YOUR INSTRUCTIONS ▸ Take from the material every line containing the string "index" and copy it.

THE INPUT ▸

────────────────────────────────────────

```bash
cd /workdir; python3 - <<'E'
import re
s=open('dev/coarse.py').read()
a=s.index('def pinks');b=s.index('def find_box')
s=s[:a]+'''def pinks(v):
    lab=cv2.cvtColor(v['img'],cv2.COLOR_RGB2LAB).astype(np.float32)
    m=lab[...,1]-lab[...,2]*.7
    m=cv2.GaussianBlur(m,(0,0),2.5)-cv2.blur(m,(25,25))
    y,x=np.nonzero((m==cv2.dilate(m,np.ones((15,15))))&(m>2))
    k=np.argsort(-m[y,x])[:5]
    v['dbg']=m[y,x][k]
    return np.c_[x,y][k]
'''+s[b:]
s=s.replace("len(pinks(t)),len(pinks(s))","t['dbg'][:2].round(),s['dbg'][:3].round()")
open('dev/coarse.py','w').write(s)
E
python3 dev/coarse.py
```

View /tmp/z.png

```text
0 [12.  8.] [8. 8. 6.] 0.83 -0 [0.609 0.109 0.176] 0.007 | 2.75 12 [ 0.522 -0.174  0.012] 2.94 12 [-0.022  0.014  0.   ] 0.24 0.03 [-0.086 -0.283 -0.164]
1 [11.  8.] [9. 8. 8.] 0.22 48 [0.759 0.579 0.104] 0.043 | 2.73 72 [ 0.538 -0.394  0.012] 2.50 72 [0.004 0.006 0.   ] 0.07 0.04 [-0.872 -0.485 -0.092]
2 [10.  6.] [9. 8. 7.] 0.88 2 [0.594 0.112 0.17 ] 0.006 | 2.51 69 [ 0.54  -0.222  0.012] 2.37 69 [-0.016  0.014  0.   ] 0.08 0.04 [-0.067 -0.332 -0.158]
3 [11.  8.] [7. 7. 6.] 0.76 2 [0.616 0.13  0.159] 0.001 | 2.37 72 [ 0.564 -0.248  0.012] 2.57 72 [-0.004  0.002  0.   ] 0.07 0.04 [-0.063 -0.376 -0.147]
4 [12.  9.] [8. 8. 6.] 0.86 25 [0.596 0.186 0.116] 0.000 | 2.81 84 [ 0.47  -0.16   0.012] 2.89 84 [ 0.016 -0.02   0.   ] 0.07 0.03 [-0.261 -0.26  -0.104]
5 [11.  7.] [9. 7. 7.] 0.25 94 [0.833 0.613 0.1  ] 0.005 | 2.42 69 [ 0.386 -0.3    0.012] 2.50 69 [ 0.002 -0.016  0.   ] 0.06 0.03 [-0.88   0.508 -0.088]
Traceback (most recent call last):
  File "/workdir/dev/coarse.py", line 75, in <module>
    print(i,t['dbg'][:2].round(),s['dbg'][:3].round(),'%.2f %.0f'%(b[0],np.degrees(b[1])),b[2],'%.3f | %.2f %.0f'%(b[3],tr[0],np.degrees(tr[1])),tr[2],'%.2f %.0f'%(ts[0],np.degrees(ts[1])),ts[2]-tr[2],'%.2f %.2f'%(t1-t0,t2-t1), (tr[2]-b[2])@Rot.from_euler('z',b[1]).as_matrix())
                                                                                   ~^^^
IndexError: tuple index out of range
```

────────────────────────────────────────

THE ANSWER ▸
a=s.index('def pinks');b=s.index('def find_box')
IndexError: tuple index out of range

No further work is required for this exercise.